According to Kristin, the group, which now has more than one thousand members, provides peer support and practical information about mental health and the NDIS.
“We have a huge range of stuff in the group. Sometimes we might be discussing how things operate at a nuts and bolts level, or we might be discussing one person’s lived experience,” she said.
For Kristin, one of the biggest benefits of the group is that people can participate from anywhere in Australia.
“People who suffer from serious mental illness tend to be very isolated, and many of us have to live in more rural or remote locations simply because we can’t afford to live in the city,” she said.
“It enables us to connect with other peers in a fairly safe environment, and that’s actually quite hard to do.”
Minimising potential risks
In both Kristin and Marissa’s groups, administrators have posted clear guidelines around who to contact if someone needs urgent help or support.
Dr Keep said online support groups often develop group guidelines to ensure discussions are healthy and respectful. These can include:
- Who the group is for (e.g. patients, carers)
- Behavioural guidelines (being respectful of other members)
- No advertising or promotional content
- Where to access urgent help or support
Dr Keep said for people considering joining an online support group, it is important to read a group’s guidelines and note their privacy settings. Also, shop around.
“Look at a number of different communities, look at their terms of conditions and their rules of engagement,” she said.
“Does it have a good sense of community? Or are people putting each other down? Do people get positive, supportive messages when they’re responding to others and making their own posts?”
It is also important to be aware of the risks of misinformation or false advertising, especially given patient support groups on social media are rarely run by qualified medical professionals.

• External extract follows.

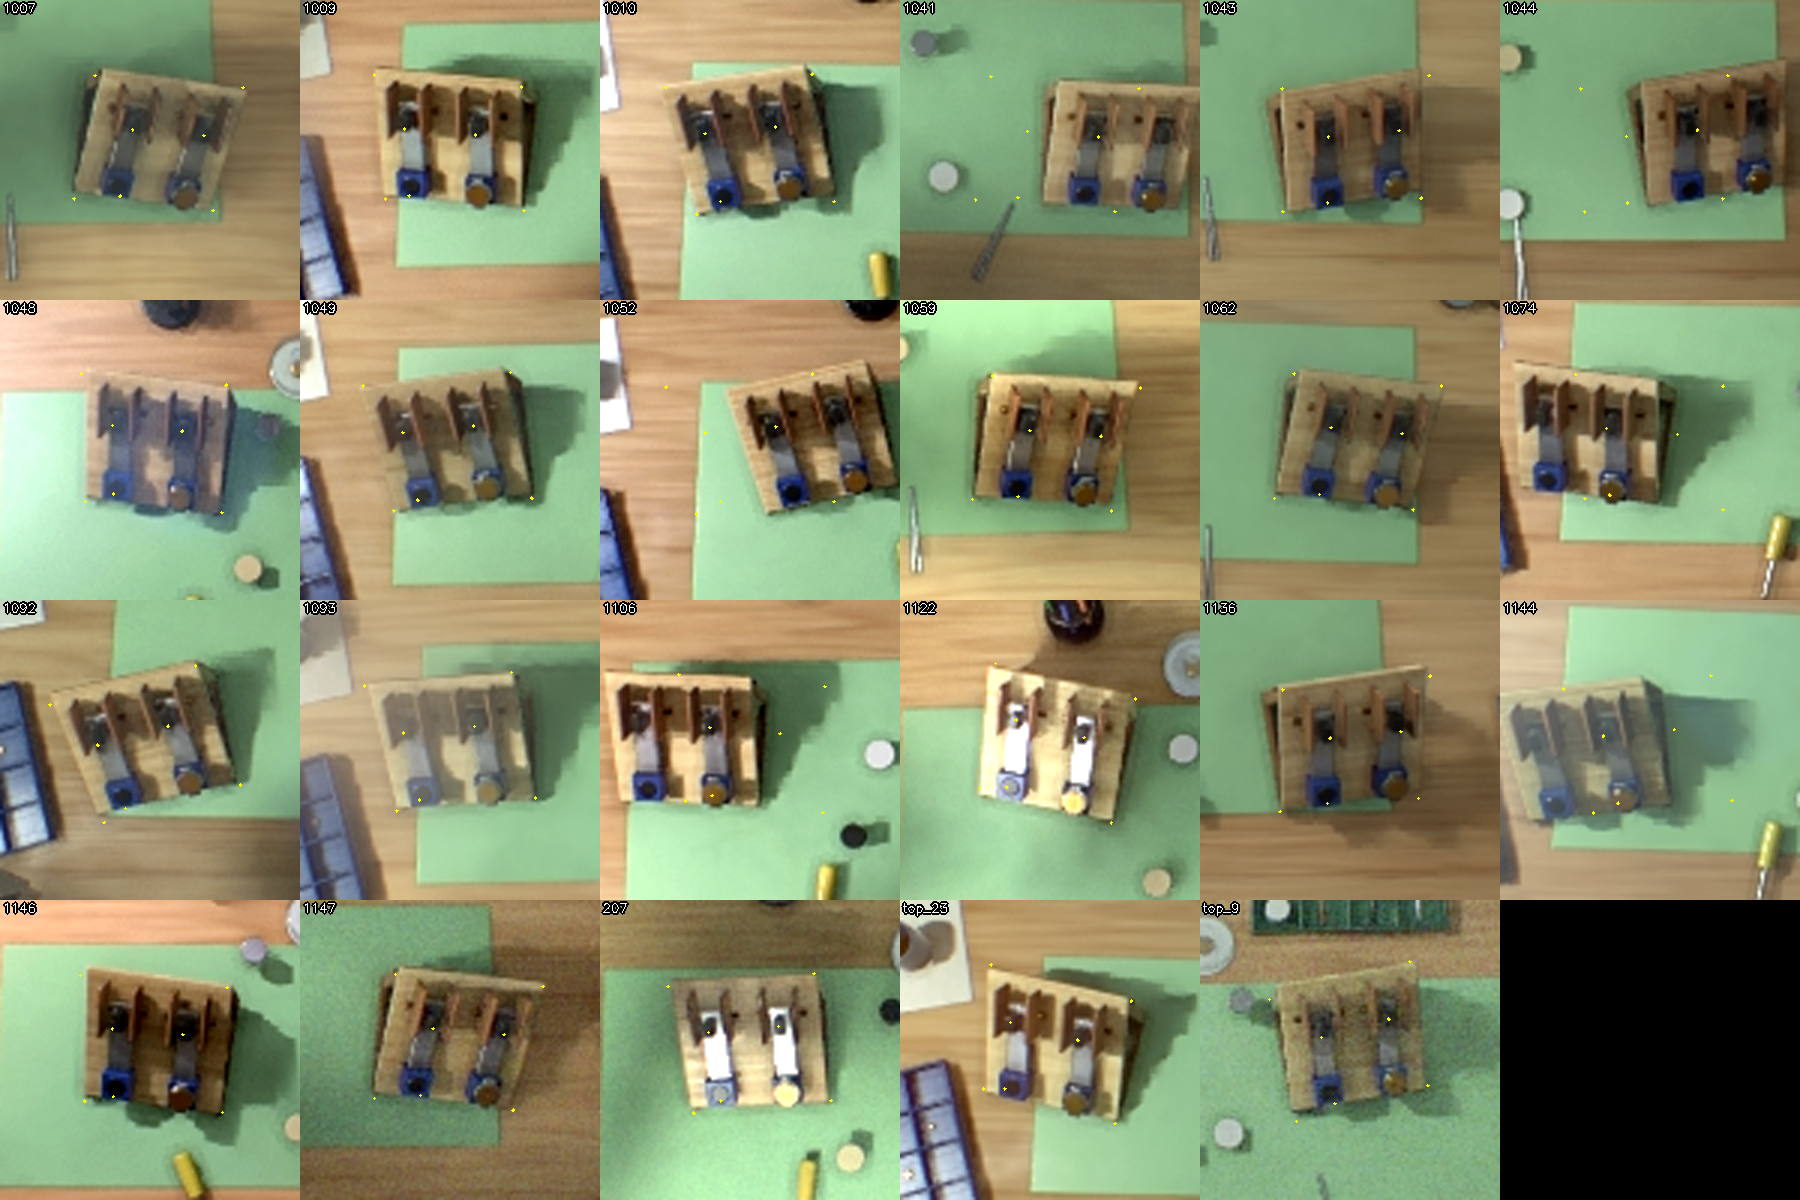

So while they can be a good place to get support and make connections, you should seek medical advice from your doctor.
But the benefits of online support groups can be significant, Dr Keep said, especially for people not able to access support offline.
“I think the support that people receive out of these online communities outweighs the potential risks, especially when there are systems in place to try and prevent those risks,” she said.
“It’s the value of talking to someone whose been through it all before, and can make things less scary, however awful it may be,” she said.